За гранью дозволенного - страница 33
«Как восхитительно, — думал он, — что общество держится вместе — машины едут друг за другом, повинуясь сигналам светофоров, все следуют правилам. Люди редко действуют опрометчиво, редко кто делает попытку задавить школьников или намеренно выбрасывает ключи в канаву. И тем не менее вся взрослая жизнь полна таких тревожных примет, которые выбивают из колеи и отвлекают, необъяснимо возбуждают: можно себе представить, что меняешь курс и движешься наперерез другим машинам или наезжаешь на пешеходов на тротуаре, может быть даже убивая тем самым себя. Но сейчас обе руки лежат на руле, чувствуется собственная независимость, замечательная способность выжить, выйти невредимым из любых испытаний. Каким обещающим и свежим выглядит всё вокруг! Пальцы отбивают ритм, голос поёт песню и придумывает новые стихи вместо строчек, которых он не знает.
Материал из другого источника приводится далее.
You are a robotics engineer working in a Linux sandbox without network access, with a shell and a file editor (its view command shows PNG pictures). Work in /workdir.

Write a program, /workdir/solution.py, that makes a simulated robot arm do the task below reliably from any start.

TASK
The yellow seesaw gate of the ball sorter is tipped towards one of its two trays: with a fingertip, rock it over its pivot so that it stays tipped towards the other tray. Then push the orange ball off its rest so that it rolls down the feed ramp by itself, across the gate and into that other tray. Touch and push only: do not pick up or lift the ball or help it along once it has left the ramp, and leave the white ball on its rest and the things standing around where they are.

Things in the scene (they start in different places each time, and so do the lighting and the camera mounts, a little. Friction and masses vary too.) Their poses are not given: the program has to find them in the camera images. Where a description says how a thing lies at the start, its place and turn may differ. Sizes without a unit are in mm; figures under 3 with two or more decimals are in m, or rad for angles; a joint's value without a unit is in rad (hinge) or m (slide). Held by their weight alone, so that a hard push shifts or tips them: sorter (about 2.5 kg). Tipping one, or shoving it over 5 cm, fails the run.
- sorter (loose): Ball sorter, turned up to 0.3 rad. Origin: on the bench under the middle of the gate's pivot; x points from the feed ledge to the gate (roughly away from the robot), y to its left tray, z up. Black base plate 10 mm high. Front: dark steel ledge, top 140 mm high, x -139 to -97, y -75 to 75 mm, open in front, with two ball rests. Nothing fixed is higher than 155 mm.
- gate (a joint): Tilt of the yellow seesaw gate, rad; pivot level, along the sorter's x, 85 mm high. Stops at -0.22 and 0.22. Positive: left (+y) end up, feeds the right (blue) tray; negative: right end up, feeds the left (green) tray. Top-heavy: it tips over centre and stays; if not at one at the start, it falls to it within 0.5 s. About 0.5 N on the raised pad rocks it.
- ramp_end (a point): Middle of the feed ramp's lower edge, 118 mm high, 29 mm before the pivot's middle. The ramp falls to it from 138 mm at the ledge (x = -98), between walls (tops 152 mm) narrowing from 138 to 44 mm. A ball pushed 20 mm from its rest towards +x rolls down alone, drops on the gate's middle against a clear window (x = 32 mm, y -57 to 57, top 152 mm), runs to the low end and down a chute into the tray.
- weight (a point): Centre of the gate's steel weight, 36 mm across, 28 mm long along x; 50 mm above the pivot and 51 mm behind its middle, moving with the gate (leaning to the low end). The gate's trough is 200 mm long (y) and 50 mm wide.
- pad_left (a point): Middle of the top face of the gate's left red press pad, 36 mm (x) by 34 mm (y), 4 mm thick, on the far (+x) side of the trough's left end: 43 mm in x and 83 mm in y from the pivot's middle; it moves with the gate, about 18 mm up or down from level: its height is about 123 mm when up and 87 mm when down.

Каким живым и вибрирующим неожиданно оказался мир!»
Шоссе пробежало мимо поля для гольфа и торгового центра.
С одной стороны двигались гольфмобили среди безукоризненной зелени, песчаные дорожки блестели под солнцем.
С другой стороны автомобили по обширной парковке отъезжали и подъезжали к «Лучшей покупке» и «Офис-Максу», а также к «Уол-Марту»; а по ту сторону торгового центра, поднимаясь над ним, вздымался четырёхэтажный тёмно-коричневый многоквартирный комплекс.
Когда он, прибавив скорость, проехал дальше, появились такие же многоквартирные дома, стоящие по краям пригородных поместий и между маленьких парков.
В каждом парке играли дети, подростки стреляли шариками. «Так много маленьких тел, — думал он, — так много детей!» В парке рядом с его домом жёлтый змей парил над пальмовыми деревьями. Змей привлёк его взгляд, одиноко и беззаботно проплывая в ясном небе.
Неожиданно он начал смеяться, слегка пофыркивая; он смеялся, сворачивая с шоссе, остановившись на красный свет. Затем смеялся, проезжая по соседним улицам, всю дорогу до дома, до подъездной дорожки, но заставил себя остановиться прежде, чем вылез из «субурбана». Странный восторг вибрировал в нём. Он смотрел, как солнце косыми лучами освещает парадное крыльцо, — смех накатил на него ещё раз после того, как он обнаружил Джулию в кухне. Его присутствие неожиданно испугало её, она варила сосиски.
— О господи, ты меня напугал, — сказала она, прижимая руки к груди. — Мог довести до сердечного приступа!
Только затем заметила его одежду, выражение лица перешло от унылого к удивлённому.
— Думала, что ты спишь, — где ты был?
Он пожал плечами, придвинулся ближе.
На работе, на собрании, — таким было его объяснение, — готовились к наступающему семестру. А спал ли он?
— Скоро буду, — сказал он, одёргивая её рубашку. — Очень скоро.
Вскоре он переоденется в спальне для гостей, влезет под простыни, провалится в полумрак, — но сначала поцелует у плиты Джулию. Его страсть озадачила её.
— Что происходит?
— Ничего, — сказал он.
— Отправляйся в кровать.
Она ухмыльнулась, подталкивая его.
— Ты сумасшедший.
— Подожди, — предостерёг он её, выходя из кухни и слегка улыбаясь. — Ты только подожди…
Потому что после прогулки и душа, после того, как он польёт в саду растения, он намеревался пригласить семью на обед и в кино — заказать две пиццы «пепперони» от «Чёрного Джека» и взять «Железный гигант» напрокат в «Голливуд видео». Затем он снова будет спать (никогда больше не станет вызывать в памяти лицо Банистера или вскакивать в страхе), уносимый вдаль величайшей удовлетворённостью, которая, всего через несколько часов, растворится быстро и навеки. Конечно, он всё равно будет видеть сны, наполненные многочисленными и загадочными впечатлениями, которые по большей части будут забываться по ходу дела.
Эти смутные сны — неясные, погруженные глубоко в сознание, чтобы их невозможно было вспомнить целиком, — теперь, казалось, не смогут причинить ему вреда, тогда как в его ветровке, запачканной кровью Банистера, лежала упаковка смазанных презервативов и чек из лавки Альбертсона, недавно её обнаружили рабочие-мусорщики; даже тогда, когда он сидел внутри кабинетика Росаса, другие детективы тщательно исследовали записи камер видеонаблюдения лавки — на чеке ничего не было, кроме напечатанных даты и времени, — в ожидании увидеть кого-то в голубой ветровке, довольно подозрительного, потому что он покупал презервативы за двадцать минут до того, как застрелили Банистера.